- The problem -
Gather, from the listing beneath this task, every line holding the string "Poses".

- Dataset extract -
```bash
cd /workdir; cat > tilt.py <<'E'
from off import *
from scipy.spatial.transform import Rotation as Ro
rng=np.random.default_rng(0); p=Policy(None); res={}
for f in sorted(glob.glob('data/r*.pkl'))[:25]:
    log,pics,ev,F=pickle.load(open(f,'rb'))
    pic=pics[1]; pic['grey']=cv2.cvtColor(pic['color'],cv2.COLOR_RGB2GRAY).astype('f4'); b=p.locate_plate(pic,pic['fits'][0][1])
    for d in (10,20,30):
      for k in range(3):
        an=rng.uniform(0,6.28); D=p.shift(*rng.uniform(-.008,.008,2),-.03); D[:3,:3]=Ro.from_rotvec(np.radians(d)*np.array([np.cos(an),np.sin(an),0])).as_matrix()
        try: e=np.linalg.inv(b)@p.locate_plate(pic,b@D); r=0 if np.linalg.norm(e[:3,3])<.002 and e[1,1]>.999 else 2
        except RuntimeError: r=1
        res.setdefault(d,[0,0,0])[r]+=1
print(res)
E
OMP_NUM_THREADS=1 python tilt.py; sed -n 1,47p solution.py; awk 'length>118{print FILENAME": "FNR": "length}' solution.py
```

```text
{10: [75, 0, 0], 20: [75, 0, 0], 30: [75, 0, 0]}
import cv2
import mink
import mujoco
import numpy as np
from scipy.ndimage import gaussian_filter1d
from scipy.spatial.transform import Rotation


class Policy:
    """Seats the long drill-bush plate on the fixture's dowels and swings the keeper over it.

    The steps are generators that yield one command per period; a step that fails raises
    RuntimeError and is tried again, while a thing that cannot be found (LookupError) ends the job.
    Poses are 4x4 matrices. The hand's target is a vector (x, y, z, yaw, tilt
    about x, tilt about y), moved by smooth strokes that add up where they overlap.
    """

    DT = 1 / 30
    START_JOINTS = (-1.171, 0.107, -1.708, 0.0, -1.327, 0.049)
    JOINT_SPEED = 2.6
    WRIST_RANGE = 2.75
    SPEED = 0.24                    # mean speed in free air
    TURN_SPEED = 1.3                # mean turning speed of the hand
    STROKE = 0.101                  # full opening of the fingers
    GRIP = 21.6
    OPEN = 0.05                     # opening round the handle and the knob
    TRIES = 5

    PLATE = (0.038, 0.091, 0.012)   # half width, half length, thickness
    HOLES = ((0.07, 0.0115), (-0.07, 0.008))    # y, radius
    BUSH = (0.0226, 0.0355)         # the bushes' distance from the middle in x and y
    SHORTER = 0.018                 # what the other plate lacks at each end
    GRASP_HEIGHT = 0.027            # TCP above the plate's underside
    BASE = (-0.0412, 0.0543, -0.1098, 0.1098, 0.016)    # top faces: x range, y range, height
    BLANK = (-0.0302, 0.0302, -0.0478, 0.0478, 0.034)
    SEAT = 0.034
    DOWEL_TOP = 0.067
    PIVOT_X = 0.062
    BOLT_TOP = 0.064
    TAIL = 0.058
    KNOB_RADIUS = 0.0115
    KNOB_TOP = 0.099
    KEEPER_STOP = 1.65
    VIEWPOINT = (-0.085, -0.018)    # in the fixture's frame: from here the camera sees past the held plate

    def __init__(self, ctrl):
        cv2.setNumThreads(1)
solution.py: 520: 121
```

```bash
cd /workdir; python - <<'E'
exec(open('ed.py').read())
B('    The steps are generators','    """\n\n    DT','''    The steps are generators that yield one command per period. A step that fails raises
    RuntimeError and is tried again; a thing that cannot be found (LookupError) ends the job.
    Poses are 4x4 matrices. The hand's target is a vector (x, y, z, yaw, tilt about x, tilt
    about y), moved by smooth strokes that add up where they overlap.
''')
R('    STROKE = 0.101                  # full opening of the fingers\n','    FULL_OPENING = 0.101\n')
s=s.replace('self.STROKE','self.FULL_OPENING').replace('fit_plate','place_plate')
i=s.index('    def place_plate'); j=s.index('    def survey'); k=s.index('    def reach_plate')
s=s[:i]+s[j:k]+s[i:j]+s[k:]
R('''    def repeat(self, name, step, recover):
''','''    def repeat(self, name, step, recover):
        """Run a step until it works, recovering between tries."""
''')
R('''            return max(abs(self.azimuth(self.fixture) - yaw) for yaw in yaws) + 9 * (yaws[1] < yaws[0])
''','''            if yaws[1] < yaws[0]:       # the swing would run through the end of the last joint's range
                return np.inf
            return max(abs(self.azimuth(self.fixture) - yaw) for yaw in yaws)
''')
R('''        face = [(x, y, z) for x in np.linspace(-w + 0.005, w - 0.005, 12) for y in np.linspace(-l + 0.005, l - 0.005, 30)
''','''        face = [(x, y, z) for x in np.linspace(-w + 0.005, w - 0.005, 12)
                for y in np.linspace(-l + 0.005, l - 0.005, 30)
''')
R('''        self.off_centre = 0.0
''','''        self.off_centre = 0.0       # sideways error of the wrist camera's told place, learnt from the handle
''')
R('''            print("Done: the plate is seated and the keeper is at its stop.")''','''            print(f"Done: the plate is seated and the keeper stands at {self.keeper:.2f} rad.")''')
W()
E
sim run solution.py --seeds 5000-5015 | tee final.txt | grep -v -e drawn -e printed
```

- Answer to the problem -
    Poses are 4x4 matrices. The hand's target is a vector (x, y, z, yaw, tilt
    Poses are 4x4 matrices. The hand's target is a vector (x, y, z, yaw, tilt about x, tilt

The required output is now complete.